Once the library starts talking to the PCF8547 chips, then the state of the backlight control pin is control by the library and must be set for each nibble sent to the LCD.
Also, some LiquidCrystal_I2C libraries turn on the backlight in begin() and some don't which means that the backlight may or may not be on after begin() returns.
The most common LiquidCrystal_I2C library does not turn on the backlight in begin() which means that the sketch code must explicitly turn it on.

The issue you are likely having is that the i/o pin from the PCF8574 is low which turns off the transistor which doesn't allow any current to flow through the backlight even if power is applied to the anode.

There are a variety of ways to resolve this.
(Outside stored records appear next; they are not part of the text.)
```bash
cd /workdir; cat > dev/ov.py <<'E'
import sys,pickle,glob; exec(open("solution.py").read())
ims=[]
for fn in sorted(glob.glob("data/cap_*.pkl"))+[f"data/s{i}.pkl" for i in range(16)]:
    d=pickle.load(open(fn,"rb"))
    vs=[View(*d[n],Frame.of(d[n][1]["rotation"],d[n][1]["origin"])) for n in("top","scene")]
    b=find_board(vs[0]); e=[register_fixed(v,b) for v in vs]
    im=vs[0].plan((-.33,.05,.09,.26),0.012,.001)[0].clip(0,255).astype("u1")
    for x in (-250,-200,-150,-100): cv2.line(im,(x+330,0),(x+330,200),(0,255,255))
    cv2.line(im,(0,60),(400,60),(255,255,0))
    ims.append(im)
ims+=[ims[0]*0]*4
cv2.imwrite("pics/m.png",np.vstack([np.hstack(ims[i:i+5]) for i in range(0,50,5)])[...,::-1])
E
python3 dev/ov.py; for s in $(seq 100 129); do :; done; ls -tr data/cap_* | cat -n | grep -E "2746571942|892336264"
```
The easiest is to do it in s/w by telling the library to turn on the backlight. This will allow the anode pin to control lighting up the backlight including when a PWM signal is used.

i.e. call the backlight() function to turn on the backlight.
you can then use noBacklight() to turn off the backlight.
So even if you have a PWM signal wired up, you can turn the backlight off using noBacklight() and back on again using backlight() which will return to PWM control.

--- bill

3 Likes

another thing that you will need to verify is the backlight current load since many 20x4 LCDs will draw too much current to be directly driven by a PWM pin from an AVR.

You can avoid this by hooking up the PWM pin to the base of the transistor instead of to the anode of the LCD.
Note that if you do this you will also need to cut the trace that goes between the base of transistor to the PCF8574.

--- bill

1 Like

Hello Bill,

thank you soooo much!!!

I've got to admit, you made me facepalm real hard. I've no idea how it could escape me that the library is able to control the backlight. I thought otherwise and thought I had double checked that.

It was an on/off project for some time now and I found evidence inside the code that I changed library versions along the way. (lcd1.begin(); became lcd1.init():wink: Maybe that contributed.

Anyway, you've made my day!!

Thanks again,
Frank

This topic was automatically closed 180 days after the last reply. New replies are no longer allowed.